Nothing had changed at home or in the neighbourhood, but something was going on out on the plain across the river. The first thing I noticed was that the cattle that usually grazed there were gone. The haystacks were being taken away too. Trucks crisscrossed the plain. Eventually I began to see more clearly what was happening. A new, completely unknown word was cropping up here and there, made up of two other words: “air” and “drome” (we knew that “drome” meant “road” in Greek). Now everything was clear: across the river, in the plain at the foot of the city, an aerodrome was under construction.

Passers-by often stopped in the streets and alleys, turned towards the river, and gazed pensively into the distance.

A new guest had arrived. An unusual guest, lying flat at the city’s door, almost invisible. If it weren’t for the absence of the cows and haystacks, you might not have even noticed it was there. For my part, I was sorry the cows had gone. I missed the cows.

“Why is it called ‘aerodrome’?”

Javer looked at me thoughtfully with his grey eyes.

“Because it is the place where airplanes fly up into the sky.”

A guest. For better or for worse? It had crept in noiselessly. Thousands of astonished eyes observed it without fully realising that it was there. Now, stretched out over the whole length of the plain, incomprehensible and threatening, it perplexed everyone.

“War preparations.”

“Maybe. But it could also be to defend the city.”
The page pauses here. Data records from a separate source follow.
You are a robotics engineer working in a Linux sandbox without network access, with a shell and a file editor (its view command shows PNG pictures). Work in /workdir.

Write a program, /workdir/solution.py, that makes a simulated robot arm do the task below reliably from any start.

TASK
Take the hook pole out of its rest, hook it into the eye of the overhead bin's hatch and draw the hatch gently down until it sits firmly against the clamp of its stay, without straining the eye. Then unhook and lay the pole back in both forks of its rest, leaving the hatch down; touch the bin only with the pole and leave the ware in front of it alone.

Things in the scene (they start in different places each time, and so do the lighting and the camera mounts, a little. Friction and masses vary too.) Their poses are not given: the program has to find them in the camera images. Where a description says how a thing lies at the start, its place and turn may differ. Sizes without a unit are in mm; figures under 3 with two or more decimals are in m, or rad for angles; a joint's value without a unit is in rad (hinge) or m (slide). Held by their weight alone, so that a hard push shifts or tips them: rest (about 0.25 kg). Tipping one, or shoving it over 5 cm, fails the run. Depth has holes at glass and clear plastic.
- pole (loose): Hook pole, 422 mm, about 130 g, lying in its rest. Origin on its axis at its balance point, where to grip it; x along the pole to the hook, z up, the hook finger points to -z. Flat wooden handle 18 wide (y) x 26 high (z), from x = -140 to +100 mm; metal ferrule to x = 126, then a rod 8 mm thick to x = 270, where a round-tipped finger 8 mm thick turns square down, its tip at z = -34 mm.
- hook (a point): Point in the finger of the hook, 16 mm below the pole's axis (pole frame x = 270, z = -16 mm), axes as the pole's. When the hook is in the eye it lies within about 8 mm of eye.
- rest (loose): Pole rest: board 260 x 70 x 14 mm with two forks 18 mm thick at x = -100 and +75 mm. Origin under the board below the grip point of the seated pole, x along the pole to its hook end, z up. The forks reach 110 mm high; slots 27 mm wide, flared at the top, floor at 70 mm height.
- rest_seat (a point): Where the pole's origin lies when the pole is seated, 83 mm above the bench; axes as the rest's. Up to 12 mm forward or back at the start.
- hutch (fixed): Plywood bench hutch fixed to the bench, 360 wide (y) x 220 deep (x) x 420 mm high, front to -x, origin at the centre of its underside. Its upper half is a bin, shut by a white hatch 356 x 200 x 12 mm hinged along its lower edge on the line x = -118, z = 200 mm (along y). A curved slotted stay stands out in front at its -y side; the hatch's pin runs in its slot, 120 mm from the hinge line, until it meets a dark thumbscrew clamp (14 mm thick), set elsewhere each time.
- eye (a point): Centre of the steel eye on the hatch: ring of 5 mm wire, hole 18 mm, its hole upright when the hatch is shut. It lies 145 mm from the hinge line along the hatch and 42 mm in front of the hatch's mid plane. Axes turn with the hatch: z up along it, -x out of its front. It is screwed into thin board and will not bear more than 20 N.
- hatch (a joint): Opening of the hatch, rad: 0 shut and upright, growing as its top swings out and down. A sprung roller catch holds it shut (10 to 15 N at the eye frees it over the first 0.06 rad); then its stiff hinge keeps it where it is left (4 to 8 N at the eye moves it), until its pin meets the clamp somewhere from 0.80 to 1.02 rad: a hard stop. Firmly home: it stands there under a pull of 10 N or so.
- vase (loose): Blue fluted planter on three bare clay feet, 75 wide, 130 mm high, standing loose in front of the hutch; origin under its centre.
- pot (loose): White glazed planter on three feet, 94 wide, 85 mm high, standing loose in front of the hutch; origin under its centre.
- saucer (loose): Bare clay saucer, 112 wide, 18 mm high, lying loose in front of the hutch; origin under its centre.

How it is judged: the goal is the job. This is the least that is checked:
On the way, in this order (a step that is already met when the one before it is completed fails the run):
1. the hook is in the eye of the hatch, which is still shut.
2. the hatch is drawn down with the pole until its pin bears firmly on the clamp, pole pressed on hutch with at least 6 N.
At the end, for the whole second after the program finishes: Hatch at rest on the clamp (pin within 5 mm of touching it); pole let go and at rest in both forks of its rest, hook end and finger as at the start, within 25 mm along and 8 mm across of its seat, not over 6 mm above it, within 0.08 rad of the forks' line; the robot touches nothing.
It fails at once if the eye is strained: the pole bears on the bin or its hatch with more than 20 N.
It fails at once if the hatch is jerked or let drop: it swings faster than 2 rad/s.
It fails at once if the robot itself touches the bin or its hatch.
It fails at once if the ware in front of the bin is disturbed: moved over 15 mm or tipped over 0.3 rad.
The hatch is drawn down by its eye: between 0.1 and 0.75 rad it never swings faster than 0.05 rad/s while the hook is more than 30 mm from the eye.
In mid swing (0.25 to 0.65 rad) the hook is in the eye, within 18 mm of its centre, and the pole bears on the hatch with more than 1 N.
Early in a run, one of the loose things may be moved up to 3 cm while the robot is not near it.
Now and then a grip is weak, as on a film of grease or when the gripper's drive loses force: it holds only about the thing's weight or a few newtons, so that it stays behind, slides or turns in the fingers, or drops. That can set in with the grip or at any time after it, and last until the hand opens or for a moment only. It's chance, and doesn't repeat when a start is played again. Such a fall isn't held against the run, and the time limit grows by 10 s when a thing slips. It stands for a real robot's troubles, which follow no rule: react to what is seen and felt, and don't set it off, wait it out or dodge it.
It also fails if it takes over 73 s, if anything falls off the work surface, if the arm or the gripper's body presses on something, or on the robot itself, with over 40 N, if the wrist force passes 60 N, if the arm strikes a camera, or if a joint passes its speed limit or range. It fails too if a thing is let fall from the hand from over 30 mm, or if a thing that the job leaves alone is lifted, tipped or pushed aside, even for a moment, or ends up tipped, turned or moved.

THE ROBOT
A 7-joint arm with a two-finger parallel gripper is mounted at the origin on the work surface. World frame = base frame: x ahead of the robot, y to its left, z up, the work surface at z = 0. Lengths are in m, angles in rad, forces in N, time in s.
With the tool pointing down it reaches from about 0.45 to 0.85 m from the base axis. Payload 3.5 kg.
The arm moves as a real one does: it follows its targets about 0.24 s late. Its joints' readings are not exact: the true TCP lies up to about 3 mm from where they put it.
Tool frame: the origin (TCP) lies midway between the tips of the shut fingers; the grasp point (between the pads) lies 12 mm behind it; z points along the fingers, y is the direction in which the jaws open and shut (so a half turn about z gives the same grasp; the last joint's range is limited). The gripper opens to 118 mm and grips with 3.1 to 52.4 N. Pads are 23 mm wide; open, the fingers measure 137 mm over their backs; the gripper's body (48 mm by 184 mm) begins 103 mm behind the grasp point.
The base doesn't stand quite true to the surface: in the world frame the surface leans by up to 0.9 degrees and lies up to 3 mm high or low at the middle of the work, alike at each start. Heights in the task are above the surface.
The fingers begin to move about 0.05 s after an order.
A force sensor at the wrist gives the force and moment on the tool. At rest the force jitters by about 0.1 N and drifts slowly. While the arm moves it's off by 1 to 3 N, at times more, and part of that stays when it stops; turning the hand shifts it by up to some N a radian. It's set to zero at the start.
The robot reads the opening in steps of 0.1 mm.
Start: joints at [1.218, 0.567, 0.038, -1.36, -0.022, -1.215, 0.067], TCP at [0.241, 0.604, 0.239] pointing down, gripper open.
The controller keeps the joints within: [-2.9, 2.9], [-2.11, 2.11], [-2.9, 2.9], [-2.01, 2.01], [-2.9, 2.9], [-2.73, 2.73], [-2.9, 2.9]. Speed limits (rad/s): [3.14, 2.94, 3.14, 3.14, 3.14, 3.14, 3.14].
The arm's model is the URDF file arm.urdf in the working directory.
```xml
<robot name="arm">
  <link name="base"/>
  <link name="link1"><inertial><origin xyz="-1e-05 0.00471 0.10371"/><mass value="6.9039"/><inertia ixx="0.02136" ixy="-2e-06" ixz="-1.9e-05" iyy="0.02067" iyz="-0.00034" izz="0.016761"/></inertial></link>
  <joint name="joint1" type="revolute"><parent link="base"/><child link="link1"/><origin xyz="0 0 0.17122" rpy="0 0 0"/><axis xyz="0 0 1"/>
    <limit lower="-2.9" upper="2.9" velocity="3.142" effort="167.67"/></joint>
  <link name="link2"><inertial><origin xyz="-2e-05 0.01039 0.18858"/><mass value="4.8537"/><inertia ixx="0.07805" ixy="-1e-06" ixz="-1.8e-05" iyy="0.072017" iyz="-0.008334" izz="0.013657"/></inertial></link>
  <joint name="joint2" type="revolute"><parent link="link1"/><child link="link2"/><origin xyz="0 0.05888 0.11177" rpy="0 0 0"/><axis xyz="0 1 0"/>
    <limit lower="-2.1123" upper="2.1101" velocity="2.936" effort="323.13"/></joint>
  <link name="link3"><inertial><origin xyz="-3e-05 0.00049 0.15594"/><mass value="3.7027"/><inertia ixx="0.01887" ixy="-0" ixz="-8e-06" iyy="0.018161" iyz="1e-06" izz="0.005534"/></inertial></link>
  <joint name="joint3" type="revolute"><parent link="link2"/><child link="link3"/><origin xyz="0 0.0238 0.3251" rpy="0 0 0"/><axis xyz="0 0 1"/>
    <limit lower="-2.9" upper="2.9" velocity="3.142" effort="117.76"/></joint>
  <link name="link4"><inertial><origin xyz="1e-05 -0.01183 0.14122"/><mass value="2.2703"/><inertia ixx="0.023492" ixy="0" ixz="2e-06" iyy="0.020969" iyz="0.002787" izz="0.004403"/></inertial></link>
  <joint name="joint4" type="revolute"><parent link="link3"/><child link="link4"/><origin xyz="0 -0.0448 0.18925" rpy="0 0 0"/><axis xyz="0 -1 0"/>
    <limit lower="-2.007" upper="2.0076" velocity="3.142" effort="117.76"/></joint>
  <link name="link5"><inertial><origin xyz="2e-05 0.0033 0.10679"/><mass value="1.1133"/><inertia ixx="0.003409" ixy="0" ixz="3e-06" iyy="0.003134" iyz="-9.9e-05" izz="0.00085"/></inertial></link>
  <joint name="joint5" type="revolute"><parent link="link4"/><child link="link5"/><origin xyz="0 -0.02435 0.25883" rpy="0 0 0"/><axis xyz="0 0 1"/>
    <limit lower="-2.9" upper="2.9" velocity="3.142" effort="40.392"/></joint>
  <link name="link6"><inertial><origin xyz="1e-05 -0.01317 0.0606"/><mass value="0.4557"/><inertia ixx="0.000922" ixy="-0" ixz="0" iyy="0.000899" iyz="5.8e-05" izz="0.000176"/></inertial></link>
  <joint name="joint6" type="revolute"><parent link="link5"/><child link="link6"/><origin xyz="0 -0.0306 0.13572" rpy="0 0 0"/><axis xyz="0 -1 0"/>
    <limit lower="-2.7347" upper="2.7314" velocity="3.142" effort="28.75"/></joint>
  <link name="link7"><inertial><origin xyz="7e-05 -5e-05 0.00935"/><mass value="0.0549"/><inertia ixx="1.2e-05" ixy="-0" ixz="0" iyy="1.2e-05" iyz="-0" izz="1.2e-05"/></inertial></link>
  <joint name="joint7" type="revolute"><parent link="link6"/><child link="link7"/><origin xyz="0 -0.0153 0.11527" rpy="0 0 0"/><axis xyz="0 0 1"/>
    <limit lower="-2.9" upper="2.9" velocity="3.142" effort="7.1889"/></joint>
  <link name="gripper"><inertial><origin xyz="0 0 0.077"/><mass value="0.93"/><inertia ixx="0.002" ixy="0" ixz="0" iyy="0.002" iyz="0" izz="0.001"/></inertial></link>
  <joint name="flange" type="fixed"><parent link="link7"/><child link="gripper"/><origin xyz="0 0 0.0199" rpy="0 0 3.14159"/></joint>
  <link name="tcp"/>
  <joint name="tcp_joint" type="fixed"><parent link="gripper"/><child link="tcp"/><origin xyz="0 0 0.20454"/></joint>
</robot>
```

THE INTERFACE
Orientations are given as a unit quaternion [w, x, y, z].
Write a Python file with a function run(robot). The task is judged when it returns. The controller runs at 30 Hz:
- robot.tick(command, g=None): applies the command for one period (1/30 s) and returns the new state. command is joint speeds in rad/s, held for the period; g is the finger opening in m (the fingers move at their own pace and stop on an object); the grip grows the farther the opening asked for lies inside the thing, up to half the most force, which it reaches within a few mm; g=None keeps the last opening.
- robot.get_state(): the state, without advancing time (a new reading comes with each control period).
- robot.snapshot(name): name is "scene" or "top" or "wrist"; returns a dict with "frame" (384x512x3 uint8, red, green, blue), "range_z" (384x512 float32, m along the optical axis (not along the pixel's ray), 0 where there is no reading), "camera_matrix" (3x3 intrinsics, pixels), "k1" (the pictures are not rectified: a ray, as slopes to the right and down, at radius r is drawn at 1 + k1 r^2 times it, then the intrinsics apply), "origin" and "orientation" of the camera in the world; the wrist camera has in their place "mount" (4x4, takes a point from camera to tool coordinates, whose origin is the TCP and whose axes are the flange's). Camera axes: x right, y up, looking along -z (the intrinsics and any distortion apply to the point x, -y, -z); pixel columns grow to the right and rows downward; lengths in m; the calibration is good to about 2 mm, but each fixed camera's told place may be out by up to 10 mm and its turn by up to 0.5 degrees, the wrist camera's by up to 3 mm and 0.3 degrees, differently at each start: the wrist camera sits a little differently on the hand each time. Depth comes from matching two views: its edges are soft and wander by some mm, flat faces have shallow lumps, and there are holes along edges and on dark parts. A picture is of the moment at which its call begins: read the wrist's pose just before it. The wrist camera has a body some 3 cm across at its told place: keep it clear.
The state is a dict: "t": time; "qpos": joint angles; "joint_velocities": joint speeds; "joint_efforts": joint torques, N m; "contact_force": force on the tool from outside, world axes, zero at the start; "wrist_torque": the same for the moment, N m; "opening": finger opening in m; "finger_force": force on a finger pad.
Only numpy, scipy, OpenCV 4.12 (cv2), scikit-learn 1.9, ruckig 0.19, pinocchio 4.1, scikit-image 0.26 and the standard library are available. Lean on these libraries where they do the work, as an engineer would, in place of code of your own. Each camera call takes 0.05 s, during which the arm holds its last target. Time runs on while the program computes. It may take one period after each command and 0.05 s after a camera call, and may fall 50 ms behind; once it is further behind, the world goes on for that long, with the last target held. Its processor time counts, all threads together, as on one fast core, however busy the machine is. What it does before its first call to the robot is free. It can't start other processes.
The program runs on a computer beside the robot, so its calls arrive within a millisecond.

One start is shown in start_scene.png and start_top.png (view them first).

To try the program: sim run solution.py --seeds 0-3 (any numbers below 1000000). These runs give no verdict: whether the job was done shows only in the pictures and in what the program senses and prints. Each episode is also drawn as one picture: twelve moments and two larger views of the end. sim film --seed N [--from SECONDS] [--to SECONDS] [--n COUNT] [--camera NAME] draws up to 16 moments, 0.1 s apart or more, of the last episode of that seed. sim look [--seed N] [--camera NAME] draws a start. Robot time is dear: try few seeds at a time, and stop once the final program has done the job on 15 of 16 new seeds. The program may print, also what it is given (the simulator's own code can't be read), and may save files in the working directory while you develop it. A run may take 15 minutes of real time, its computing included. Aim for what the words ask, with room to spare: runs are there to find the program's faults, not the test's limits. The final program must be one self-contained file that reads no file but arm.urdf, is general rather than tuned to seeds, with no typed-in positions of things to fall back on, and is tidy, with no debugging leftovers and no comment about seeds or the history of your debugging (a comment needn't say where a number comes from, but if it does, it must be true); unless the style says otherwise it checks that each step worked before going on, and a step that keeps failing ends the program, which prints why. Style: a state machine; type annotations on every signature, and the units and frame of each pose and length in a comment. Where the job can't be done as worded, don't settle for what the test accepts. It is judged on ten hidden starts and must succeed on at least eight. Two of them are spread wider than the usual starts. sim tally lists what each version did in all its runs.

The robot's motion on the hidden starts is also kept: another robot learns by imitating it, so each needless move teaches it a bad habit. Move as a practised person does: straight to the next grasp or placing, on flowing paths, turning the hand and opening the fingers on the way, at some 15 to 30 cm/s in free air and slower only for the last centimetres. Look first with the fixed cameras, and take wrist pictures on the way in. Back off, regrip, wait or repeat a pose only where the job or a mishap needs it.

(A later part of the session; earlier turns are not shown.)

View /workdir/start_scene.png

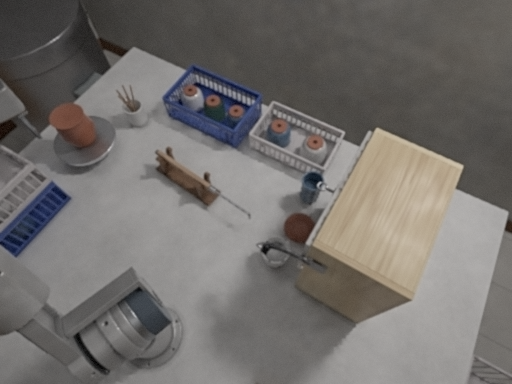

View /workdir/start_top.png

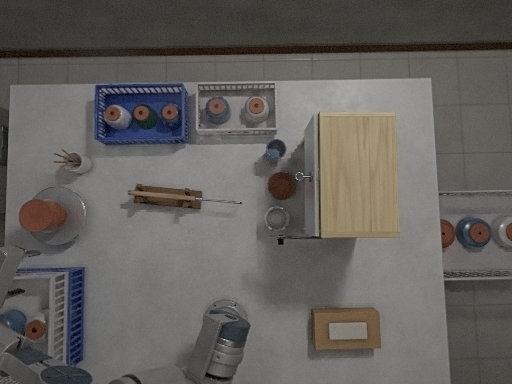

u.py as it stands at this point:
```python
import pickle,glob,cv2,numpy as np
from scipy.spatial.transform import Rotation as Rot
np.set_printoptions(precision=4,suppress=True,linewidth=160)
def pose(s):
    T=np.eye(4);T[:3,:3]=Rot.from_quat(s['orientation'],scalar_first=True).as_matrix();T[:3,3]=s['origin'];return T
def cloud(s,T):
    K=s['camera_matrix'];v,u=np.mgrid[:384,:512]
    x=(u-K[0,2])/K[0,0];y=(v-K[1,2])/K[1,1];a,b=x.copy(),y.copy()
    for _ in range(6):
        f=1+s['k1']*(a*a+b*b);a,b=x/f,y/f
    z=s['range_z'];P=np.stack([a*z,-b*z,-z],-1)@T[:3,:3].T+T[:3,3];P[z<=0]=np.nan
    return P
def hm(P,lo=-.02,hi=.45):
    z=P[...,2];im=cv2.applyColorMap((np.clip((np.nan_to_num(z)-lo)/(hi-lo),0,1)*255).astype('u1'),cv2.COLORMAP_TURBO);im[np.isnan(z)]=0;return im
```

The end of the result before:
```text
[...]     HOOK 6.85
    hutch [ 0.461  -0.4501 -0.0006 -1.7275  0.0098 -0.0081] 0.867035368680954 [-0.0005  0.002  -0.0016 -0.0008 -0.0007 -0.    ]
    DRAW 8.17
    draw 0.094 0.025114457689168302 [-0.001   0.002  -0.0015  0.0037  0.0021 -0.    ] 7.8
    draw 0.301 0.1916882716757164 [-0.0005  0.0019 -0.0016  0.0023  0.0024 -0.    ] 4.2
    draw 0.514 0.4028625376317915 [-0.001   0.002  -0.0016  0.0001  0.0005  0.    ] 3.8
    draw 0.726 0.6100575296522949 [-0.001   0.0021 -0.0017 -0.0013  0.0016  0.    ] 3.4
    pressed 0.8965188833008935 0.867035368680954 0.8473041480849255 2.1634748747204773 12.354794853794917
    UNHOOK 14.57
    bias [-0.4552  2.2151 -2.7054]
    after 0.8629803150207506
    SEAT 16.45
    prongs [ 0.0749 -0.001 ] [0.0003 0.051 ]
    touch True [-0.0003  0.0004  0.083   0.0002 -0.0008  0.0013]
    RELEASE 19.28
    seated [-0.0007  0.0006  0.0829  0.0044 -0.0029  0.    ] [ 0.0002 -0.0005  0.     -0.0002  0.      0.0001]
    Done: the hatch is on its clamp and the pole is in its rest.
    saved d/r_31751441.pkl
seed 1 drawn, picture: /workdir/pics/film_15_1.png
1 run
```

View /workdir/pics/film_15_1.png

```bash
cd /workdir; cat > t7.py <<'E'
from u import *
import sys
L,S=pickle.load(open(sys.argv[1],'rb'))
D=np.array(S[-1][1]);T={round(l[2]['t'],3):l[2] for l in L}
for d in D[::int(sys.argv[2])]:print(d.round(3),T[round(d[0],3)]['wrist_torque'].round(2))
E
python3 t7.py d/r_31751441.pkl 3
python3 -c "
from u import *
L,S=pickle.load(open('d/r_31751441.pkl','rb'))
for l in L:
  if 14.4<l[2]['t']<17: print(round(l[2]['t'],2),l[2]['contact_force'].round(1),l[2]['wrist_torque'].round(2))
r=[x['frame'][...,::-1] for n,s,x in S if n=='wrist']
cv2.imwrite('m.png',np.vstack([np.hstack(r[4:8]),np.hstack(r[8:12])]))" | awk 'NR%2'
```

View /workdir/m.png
“I don’t think so. It’s a sign that war is on the way.”

“Could be. All the same, a lot of people have got work there.”

“The money they earn is a loan from death.”

That was an exchange between two people I didn’t know.

There was more and more talk of the aerodrome. And it was only when they started calling it “aerodrome” that people realised that until then the plain had had no name. Apparently, it had had to wait for the planes to have its christening.